CPAには無作為化比較試験(RCT)が2つあり,それぞれCPA 1~2mg/kg/日を1年間経口投与する治療法と,低用量ステロイド+CPA 600mg/m2の点滴静注(IVCY)(4週間ごとに6回)を行い,その後,アザチオプリン(AZA)2.5mg/kg/日を経口投与する治療法で,治療開始1年後に評価が行われています。

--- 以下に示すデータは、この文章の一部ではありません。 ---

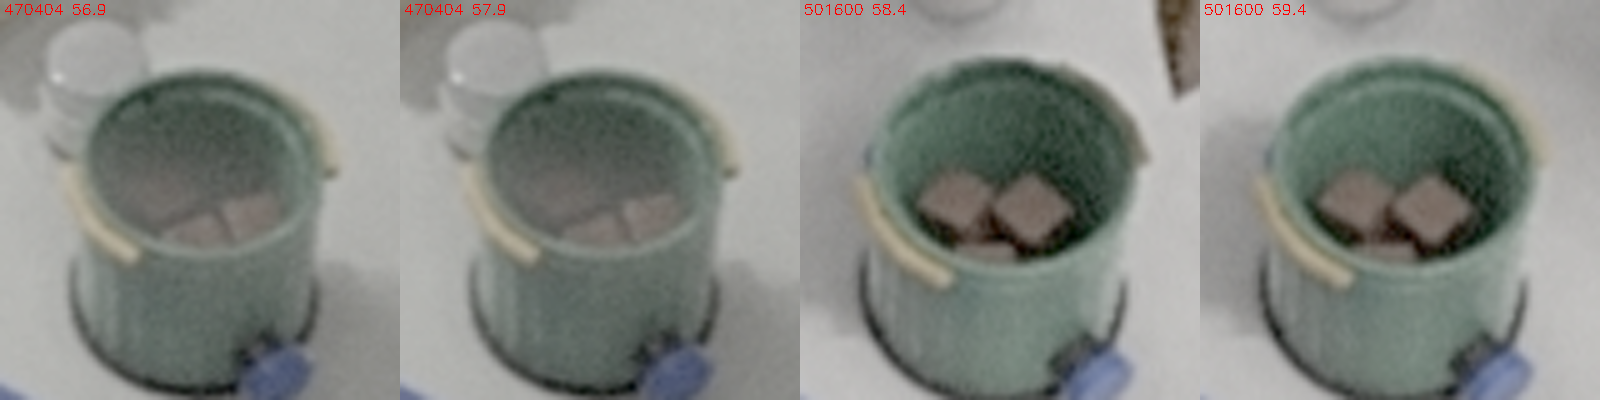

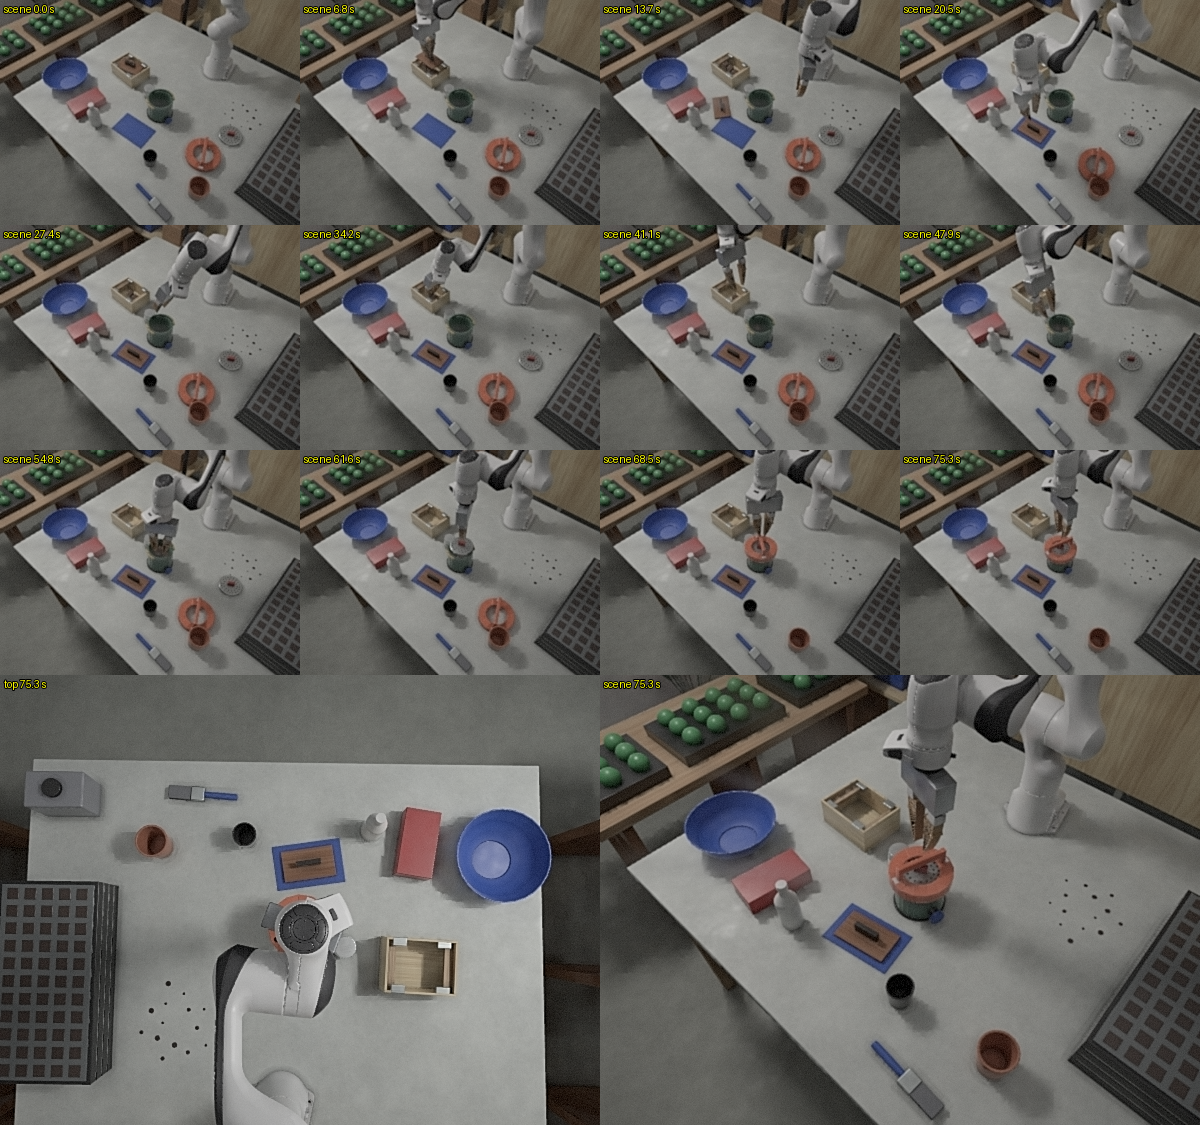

前者では有意に%努力性肺活量(FVC)の低下を抑制し,49.3%で改善を示しています(プラセボ群では26.4%)。同時に呼吸困難感とQOLの改善も報告されています。後者のRCTは,やや軽症例に対して行われ有意差はないものの%FVCの改善傾向が認められています。有害事象は,CPA群で血球減少(経口)や嘔気(点滴)が多いものの,いずれの試験でも重篤な有害事象に有意差は認められていません。
一方で,経口CPAによる試験では1年間の治療終了後も%FVCがさらに改善していく傾向を認めるものの,その1年後(治療開始から2年後)の評価ではプラセボ群のレベルまで再悪化を認めています。CPAは,発癌性,免疫抑制,卵巣機能障害等の有害事象の観点から長期投与が難しい薬剤であり,初期の有効性をいかに維持していくかが今後の課題と言えます。